Их тихие голоса, из соседней комнаты проскальзывающие в мой неглубокий сон, долго еще обсуждают только виденный фильм Вуди Аллена, и разговор их затем всегда будет всплывать в моей памяти озвученным сновидением, в котором самое главное, поразившее меня даже во сне, можно выразить так: им смешно и странно, как со стороны, видеть этих слабосильных еврейчиков, маменькиных сынков, вызывающих поощрительный смех самоуверенных неевреев, этот еврейский вариант чарличаплинского человечка.
В шесть утра везу их в Тель-Ноф. На перекрестке у сельскохозяйственной школы Микве-Исраэль, приткнувшись к одиноко бодрствующему светофору, который меняет огни на фоне замершего в дремучем сне Ботанического сада, стоя, спит Кальмар в ожидании нас (таким навсегда запомнится мне этот перекресток).
Восемнадцатого февраля родителей приглашают на первый парашютный прыжок.
День солнечный, прохладный. Не зная точной дороги на Пальмахим, долго петляю среди цитрусовых садов. Все, кто работает в поле и садах, кажутся замершими, греющимися на солнышке.

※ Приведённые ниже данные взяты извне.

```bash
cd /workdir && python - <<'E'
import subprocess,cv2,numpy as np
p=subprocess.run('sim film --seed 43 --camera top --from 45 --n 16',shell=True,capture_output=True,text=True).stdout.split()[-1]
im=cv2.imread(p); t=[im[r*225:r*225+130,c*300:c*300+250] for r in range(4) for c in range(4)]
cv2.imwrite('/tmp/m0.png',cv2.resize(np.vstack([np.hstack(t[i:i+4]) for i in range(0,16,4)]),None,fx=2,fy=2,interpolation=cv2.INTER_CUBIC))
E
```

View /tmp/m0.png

Наконец упираемся в огромное поле до самого моря, огражденное забором колючей проволоки. Вокруг нас, на зеленых холмах и среди редких деревьев разложился шумный табор таких же, как мы, родителей – с автомашинами, пирогами, выпивкой, дедами, бабками, внуками, и чей-то папаша из итальянских евреев, обладающих повышенной чувствительностью, спрашивает у всех успокоительную таблетку. Небо безоблачно, безветренно, тревожно, и неясно, откуда может возникнуть самолет и появится ли он вообще…
Между тем вас везут на летное поле. Выстраиваетесь в шеренгу в напряженном ожидании. Весь этот церемониал, пока приземляется огромный "Геркулес" и вы гуськом втягиваетесь в его брюхо, кажется странным и отчужденным, как в замедленной съемке. Отчужденно медленно длится полет, но вот распахивается дверь, резкий свет и ветер врываются внезапно в темное брюхо самолета.
Напряжение усиливается. И на небе, и на земле.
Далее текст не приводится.